Becoming a Librarian Amidst a Professional Identity Crisis
Keywords:Intellectual freedom, LIS curriculum, Inclusive, Room booking
Adopted in the late 1930s, the Library Bill of Rights grounded the profession in the core value of intellectual freedom. This core value was challenged in the 1930s, the 1960s, the 1990s, and again in recent years by calls for social responsibility within our ranks. The re-occurrent discomfort with upholding intellectual freedom is particularly evident today in the case of public library third party meeting room bookings by controversial speakers. Both the Toronto Public Library and the Vancouver Public Library (as well as the Edmonton Public Library for lending its support) have come under scrutiny by both specific voices within the field as well as the community more broadly. This is not the first time, nor will it be the last time, that publicly funded libraries are faced with controversy surrounding intellectual freedom.
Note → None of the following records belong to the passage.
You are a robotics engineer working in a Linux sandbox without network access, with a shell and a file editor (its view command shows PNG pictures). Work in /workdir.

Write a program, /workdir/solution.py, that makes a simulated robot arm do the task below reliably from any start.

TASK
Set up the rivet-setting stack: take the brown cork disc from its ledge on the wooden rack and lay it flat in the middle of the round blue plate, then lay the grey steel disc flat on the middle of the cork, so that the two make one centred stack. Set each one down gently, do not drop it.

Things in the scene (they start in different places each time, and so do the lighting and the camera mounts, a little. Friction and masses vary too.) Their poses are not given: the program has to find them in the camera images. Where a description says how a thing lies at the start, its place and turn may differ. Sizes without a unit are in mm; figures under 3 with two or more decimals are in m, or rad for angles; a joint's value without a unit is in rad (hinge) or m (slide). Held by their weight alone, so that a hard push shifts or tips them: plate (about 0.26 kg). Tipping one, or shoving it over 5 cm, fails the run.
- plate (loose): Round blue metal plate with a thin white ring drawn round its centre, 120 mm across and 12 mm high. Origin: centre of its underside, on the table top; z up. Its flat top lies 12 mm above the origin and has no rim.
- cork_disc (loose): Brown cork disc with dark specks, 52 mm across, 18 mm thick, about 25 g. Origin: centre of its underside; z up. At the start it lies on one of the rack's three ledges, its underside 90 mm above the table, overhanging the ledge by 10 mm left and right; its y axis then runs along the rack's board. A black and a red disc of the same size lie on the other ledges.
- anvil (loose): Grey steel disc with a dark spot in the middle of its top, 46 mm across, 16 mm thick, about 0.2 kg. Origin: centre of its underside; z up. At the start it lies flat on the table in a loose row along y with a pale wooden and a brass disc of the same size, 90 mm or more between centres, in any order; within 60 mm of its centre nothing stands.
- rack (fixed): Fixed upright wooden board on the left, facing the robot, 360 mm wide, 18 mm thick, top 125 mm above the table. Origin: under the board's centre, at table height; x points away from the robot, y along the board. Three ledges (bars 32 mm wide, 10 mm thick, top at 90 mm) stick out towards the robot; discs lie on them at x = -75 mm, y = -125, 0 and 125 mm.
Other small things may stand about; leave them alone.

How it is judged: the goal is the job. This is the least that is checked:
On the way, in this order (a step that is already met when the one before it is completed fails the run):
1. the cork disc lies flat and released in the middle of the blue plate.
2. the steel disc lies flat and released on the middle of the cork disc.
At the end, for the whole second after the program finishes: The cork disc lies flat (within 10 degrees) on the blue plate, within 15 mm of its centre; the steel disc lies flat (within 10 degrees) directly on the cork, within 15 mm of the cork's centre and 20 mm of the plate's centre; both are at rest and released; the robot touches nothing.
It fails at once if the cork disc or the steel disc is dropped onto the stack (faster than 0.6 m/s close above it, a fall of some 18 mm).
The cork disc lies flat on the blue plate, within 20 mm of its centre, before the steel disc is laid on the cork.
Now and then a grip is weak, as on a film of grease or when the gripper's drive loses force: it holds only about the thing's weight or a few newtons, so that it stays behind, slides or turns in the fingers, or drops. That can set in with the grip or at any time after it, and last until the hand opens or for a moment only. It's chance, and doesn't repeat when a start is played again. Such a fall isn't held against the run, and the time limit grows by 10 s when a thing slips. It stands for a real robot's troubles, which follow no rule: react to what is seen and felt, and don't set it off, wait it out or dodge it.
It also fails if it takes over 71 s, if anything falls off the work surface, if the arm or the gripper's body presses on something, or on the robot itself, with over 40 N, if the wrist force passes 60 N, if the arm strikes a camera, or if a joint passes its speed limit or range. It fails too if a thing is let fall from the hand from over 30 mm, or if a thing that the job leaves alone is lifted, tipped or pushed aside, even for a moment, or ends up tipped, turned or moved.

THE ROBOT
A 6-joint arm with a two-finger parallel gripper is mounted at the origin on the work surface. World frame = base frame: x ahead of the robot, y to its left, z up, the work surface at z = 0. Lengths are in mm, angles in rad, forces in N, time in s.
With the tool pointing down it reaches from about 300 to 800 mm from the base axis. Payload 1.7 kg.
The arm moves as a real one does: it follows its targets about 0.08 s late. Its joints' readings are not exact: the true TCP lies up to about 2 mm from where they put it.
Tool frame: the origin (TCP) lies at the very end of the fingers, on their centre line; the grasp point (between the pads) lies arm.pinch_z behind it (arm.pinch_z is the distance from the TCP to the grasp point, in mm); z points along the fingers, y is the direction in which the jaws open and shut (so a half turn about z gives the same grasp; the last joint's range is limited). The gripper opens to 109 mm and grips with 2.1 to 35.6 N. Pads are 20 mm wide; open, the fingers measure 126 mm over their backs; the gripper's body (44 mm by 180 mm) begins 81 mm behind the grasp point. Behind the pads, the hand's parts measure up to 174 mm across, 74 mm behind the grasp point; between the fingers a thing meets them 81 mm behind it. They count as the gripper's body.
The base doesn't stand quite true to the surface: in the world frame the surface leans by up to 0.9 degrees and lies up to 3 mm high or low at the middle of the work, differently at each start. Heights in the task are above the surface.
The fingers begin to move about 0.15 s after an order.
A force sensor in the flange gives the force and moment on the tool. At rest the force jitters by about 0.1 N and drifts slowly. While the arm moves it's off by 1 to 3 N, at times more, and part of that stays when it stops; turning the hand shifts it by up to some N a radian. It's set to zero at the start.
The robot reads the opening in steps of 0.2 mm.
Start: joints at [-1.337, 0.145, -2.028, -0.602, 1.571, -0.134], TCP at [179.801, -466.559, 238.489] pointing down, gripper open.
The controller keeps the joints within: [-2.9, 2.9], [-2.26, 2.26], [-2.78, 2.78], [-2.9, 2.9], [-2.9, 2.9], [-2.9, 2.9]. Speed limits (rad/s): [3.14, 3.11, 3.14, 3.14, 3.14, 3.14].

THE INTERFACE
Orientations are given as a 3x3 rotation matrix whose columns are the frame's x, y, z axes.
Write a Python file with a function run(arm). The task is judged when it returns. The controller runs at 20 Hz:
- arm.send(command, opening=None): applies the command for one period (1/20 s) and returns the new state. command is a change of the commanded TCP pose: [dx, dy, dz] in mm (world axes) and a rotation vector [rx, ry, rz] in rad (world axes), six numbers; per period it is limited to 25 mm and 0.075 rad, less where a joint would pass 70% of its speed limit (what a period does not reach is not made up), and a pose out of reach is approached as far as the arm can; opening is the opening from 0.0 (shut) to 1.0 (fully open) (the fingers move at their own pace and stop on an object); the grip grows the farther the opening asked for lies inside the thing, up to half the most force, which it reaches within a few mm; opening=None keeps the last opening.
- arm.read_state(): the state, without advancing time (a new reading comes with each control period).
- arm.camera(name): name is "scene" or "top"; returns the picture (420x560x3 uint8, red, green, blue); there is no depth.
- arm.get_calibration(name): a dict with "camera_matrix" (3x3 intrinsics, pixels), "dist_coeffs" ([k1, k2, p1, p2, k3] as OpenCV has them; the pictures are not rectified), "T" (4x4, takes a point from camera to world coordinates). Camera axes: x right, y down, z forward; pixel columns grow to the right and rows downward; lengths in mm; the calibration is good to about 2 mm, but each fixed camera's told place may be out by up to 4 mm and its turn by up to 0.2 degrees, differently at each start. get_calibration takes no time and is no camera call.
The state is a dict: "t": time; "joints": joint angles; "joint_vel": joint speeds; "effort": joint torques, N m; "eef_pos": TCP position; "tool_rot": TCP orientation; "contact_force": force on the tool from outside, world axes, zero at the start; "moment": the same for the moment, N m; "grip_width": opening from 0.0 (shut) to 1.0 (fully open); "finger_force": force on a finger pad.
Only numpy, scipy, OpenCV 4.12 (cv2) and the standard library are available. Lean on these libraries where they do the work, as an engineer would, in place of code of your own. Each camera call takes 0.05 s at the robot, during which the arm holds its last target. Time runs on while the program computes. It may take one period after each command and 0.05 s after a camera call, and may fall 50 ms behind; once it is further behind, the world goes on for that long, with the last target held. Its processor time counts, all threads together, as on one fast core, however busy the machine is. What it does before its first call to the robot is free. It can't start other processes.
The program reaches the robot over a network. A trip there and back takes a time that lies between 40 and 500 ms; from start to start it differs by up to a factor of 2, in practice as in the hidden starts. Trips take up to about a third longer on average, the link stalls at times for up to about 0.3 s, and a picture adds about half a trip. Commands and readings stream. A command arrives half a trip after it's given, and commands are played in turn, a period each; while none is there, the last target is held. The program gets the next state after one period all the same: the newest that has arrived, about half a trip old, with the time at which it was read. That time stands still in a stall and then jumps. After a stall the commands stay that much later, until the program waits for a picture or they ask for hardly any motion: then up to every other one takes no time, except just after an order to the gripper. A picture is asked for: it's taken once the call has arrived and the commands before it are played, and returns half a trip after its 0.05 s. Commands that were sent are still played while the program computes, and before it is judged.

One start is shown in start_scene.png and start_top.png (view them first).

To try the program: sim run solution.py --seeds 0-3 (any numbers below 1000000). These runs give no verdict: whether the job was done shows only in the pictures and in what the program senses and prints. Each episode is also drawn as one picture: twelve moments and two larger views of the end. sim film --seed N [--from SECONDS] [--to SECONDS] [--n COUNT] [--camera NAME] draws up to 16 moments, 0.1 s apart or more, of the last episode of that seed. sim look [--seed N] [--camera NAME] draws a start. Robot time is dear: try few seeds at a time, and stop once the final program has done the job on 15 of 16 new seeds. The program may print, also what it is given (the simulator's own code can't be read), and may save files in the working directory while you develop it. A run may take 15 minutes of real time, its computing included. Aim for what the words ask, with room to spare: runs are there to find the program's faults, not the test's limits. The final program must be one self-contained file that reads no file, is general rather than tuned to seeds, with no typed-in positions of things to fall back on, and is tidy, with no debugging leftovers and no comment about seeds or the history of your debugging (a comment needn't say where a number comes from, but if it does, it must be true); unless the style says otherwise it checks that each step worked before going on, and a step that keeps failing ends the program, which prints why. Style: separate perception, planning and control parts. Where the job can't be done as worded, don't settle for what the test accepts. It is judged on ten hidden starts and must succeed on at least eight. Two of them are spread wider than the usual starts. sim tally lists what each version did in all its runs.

Using critical information theory, this presentation examines important questions: How is intellectual freedom defined, redefined and confined today? What is the relationship between the core value of intellectual freedom and sister core values such as social responsibility, diversity and democracy? How do we uphold professional ethics (e.g., IFLA Code for Librarians and Other Information Workers) in instances when our personal, professional, institutional and/or association commitments do not align? As a 2019-20 SLIS research assistant, these questions are rooted in my ongoing academic explorations with Dr. Samek of the nature and extent LIS curricula (for both professionals and paraprofessionals) prepares graduates to negotiate the perpetually complicated core value of intellectual freedom from a position of confidence, and not fear, defensiveness or divisiveness.